Mon, Apr 22, 2019 - Page 16 News List

Chunghwa Telecom chairman to step down today

FINE ACHIEVEMENT:David Cheng took over in 2016, and in January, the company’s multimedia-on-demand business began making a profit for the first time in 14 years

By Lisa Wang  /  Staff reporter

Chunghwa Telecom Co (中華電信) chairman David Cheng (鄭優) is to step down today, despite turning the long-struggling multimedia-on-demand (MOD) business around in just 28 months.

Cheng took the helm in December 2016 when the Ministry of Transportation and Communications (MOTC), the company’s biggest stakeholder with 35.29 percent of its shares, appointed him as the board’s government representative.

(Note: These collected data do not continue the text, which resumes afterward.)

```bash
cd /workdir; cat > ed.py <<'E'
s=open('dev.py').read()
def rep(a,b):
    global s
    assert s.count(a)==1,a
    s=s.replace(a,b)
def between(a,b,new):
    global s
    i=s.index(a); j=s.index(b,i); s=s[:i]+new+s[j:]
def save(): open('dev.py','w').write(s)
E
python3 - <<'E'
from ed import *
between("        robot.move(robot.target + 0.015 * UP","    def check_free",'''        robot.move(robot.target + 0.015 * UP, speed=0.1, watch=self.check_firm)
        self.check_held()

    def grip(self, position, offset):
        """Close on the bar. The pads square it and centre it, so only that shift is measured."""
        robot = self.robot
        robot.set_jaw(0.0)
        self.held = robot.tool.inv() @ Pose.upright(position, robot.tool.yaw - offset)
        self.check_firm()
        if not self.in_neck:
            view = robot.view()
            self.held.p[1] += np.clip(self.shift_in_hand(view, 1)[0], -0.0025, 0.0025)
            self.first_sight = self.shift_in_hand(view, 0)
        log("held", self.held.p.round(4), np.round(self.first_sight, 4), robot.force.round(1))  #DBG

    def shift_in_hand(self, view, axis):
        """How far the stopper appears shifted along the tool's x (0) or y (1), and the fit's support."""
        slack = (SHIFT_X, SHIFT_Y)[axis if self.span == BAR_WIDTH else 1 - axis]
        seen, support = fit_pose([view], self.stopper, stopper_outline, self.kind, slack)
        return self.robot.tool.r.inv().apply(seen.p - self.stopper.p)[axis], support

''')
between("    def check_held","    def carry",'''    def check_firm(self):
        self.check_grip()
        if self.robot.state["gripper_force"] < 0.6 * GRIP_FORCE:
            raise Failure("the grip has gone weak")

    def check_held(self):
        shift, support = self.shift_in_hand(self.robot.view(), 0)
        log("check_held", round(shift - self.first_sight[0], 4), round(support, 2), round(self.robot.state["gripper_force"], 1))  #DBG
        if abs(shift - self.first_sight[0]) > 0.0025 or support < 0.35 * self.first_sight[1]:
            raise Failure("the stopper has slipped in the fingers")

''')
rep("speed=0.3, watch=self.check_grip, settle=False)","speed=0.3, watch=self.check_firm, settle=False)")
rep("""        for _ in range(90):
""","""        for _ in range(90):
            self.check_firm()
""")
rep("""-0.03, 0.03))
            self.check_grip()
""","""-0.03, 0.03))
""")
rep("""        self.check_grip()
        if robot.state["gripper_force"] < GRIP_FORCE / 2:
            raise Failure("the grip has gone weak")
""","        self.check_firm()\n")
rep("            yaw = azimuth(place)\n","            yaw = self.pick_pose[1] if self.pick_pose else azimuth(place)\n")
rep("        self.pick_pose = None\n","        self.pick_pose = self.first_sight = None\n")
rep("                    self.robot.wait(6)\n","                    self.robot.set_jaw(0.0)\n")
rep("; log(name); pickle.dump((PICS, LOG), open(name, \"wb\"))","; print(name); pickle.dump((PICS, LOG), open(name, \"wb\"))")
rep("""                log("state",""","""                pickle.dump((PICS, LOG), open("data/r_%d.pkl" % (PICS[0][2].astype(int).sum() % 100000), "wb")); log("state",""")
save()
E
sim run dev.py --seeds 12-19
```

The ministry discharged Cheng on Friday, the company said in a regulatory filing with the Taiwan Stock Exchange.

The company is to hold a farewell party for Cheng today, two months before his term was to end on June 23.

“We have been working together to help the company regain its glory with 28 months of hard work since my term began on Dec. 15, 2016,” Cheng said in an internal letter to company employees.

His team had achieved two major tasks: “revolutionizing” the MOD business and improving the quality of its 4G network, he said.

Cheng had previously served as president of Taiwan Television Enterprise Ltd (臺視), chairman of Radio Taiwan International (央廣) and editor-in-chief of the Chinese-language Commercial Times.

Under his leadership, Chunghwa’s MOD business began eking out a profit in January, as the number of subscribers spiked to 2 million at the end of last year from 1.3 million a year earlier, passing the break-even threshold.

Major cable TV operators Kbro Co (凱擘) and China Network Systems Co (中嘉網路) had 1.5 million and 1.6 million subscribers respectively at the end of last year.

The MOD business, which provides TV programs mainly produced by other companies over the Internet, has been turning a loss for 14 years, primarily due to regulatory restrictions on online TV channels and because the company could only play a passive role, serving as a platform for the content of other providers.

Cheng helped have those restrictions removed by offering the company’s own video service to improve content.

The National Communications Commission lifted the ban in January.

In 2017, Cheng pushed to have the profit-sharing scheme with channel operators revised and paid providers fees that were based on ratings, rather than a flat rate.

To improve its video content, Chunghwa partnered with Netflix Inc in January, allowing it to add more than 1,700 hours of Netflix films to its MOD platform.

The two firms have also produced films and TV programs together.

Chunghwa president Sheih Chi-mau (謝繼茂) is seen as the most likely successor to Cheng.

If he does take over, Sheih, 65, would have to reconsider his retirement and map out plans to steer the firm into the 5G era and boost its average revenue per user.

To cope with changing market dynamics, Chunghwa has set up a business transformation office and joined other companies to vie for a license to offer Internet-only banking services.